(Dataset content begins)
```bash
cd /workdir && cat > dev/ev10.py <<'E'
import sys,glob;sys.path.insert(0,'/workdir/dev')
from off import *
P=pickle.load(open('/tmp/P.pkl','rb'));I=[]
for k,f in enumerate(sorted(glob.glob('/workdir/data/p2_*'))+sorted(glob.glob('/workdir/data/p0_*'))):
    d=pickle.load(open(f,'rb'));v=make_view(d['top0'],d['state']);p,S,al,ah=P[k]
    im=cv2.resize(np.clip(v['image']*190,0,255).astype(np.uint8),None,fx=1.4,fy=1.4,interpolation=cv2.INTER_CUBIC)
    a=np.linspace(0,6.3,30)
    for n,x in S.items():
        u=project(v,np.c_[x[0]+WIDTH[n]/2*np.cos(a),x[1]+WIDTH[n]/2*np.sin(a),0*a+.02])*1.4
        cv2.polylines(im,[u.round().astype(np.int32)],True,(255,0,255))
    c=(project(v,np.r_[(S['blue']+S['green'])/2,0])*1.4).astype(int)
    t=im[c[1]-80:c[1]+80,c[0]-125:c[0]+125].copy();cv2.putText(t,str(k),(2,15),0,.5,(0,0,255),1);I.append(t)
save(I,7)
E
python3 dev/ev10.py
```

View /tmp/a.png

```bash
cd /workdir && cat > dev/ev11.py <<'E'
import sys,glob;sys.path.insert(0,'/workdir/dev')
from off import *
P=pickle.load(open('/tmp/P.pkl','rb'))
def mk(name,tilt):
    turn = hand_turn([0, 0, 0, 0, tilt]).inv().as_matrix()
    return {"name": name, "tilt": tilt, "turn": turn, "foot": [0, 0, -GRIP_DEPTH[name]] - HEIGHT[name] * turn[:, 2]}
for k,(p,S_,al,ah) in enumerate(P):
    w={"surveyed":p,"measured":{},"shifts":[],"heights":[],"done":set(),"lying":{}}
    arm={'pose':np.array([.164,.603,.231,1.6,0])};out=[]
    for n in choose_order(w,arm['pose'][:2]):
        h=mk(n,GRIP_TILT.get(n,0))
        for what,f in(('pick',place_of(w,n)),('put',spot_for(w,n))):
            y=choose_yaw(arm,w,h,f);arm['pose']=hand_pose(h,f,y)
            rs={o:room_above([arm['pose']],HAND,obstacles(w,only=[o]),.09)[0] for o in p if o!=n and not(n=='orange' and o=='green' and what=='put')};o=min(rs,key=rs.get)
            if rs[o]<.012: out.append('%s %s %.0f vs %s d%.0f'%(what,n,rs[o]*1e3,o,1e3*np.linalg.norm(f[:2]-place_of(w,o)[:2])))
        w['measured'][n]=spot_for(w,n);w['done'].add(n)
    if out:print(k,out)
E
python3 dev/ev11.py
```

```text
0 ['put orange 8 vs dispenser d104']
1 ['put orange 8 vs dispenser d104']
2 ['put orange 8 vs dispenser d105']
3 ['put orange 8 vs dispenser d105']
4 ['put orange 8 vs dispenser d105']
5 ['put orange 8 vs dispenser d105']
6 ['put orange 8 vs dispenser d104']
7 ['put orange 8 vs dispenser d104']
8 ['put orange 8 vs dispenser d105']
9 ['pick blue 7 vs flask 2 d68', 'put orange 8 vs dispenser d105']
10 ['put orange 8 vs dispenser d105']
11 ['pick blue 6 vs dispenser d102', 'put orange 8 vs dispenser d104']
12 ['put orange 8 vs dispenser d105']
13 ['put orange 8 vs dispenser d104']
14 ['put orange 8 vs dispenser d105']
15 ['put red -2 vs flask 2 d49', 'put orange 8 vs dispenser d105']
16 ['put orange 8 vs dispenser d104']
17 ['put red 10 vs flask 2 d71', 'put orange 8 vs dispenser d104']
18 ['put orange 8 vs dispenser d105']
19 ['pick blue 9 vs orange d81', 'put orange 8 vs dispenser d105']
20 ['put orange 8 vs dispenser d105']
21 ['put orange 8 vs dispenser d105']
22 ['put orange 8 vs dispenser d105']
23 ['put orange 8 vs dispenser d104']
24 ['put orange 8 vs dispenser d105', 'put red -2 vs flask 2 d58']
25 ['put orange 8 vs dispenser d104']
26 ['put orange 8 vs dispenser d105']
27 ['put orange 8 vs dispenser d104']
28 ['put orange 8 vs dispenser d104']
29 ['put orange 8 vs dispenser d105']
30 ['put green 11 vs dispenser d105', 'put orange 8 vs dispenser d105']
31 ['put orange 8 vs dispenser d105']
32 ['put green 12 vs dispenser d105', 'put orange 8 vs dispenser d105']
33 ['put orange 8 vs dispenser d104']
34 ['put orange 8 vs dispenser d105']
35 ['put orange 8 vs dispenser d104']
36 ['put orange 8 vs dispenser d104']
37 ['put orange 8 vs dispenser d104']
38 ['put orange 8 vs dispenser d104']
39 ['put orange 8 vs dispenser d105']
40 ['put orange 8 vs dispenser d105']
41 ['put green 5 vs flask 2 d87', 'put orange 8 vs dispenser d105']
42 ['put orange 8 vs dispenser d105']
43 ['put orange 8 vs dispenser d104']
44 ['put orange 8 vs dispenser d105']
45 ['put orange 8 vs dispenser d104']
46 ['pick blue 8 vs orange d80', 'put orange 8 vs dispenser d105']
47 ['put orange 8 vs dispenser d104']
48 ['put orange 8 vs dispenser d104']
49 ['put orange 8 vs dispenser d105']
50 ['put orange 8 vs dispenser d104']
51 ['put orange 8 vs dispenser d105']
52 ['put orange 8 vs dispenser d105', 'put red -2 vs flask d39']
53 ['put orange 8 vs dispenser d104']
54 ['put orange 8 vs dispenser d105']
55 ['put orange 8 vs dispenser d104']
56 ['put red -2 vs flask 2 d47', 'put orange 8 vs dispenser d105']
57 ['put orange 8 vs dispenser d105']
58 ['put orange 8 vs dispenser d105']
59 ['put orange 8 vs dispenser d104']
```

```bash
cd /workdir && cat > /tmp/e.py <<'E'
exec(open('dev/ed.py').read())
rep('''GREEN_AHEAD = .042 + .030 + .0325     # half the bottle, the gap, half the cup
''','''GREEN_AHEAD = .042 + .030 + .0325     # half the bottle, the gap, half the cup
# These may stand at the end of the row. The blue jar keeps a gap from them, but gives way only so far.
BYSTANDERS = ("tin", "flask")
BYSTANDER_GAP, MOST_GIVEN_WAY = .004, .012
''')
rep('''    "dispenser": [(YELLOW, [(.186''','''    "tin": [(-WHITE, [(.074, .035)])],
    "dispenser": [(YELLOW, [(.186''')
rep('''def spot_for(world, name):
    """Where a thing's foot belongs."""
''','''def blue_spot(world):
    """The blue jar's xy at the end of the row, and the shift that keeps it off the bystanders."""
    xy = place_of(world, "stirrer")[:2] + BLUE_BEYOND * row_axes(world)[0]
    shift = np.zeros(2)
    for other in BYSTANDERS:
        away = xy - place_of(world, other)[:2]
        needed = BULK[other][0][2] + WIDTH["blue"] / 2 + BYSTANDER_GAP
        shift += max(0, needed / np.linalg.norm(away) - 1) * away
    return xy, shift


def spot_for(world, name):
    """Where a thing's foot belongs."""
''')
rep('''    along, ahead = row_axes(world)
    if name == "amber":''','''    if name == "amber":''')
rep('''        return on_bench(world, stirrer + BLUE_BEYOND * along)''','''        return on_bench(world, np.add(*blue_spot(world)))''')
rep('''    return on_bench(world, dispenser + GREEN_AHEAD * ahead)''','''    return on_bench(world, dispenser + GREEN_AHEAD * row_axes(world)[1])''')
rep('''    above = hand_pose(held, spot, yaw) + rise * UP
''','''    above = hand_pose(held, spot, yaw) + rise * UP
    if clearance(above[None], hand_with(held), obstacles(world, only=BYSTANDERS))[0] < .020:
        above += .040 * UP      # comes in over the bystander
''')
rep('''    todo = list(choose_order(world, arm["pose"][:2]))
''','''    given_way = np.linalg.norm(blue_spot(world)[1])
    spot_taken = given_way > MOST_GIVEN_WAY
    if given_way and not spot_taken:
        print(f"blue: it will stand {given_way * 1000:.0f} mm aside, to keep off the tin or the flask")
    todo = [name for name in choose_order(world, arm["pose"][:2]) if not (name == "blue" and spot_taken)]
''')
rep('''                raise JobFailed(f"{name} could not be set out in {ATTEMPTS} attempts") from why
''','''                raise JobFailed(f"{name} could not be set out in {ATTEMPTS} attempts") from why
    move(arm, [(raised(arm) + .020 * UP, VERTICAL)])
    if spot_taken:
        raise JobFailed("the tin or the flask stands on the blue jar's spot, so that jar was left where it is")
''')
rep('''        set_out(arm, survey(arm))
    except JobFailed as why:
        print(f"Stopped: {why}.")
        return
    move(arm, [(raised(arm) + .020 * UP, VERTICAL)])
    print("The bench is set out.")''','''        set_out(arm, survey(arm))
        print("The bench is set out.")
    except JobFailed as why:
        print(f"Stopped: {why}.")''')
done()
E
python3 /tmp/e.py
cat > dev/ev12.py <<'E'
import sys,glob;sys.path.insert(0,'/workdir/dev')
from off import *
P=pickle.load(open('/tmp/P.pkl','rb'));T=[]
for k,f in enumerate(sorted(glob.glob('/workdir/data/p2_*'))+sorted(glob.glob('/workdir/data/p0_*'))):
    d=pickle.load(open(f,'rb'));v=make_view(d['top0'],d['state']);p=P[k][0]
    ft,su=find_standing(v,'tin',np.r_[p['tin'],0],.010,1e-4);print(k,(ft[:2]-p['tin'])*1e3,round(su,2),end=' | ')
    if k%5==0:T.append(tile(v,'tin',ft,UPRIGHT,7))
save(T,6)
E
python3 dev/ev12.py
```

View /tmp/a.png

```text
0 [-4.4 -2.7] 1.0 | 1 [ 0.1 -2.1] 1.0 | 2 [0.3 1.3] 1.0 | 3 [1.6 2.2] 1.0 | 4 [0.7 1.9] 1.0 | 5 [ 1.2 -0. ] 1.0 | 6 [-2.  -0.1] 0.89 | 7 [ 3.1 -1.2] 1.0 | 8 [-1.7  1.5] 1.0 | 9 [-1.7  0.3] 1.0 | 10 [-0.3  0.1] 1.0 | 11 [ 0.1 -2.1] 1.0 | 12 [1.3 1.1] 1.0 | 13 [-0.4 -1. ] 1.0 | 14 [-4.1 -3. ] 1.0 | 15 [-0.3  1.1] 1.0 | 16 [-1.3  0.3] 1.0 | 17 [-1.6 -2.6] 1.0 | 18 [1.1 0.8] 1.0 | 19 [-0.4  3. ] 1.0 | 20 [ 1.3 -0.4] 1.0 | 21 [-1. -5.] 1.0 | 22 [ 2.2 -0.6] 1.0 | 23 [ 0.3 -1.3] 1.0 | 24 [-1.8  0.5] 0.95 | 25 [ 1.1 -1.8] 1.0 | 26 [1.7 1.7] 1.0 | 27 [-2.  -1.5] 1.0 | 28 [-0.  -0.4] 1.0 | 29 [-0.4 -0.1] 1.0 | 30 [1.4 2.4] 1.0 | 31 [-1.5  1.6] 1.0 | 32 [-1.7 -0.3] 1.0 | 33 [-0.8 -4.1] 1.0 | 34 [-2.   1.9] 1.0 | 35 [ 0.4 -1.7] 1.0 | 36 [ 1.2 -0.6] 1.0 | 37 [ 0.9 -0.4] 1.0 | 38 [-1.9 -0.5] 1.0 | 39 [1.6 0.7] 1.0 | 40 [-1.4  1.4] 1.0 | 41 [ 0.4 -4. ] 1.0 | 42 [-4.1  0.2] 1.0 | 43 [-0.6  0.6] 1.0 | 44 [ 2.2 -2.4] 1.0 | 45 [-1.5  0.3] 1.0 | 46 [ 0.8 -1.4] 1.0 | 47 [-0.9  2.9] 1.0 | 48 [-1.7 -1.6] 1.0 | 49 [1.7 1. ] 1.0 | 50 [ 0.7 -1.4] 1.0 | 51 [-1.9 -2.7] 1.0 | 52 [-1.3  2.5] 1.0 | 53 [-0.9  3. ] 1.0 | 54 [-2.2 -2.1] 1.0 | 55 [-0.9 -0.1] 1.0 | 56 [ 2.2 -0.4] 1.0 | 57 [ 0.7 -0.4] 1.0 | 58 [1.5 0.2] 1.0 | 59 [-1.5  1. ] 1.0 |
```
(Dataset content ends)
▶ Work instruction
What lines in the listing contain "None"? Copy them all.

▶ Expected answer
    im=cv2.resize(np.clip(v['image']*190,0,255).astype(np.uint8),None,fx=1.4,fy=1.4,interpolation=cv2.INTER_CUBIC)
    if clearance(above[None], hand_with(held), obstacles(world, only=BYSTANDERS))[0] < .020:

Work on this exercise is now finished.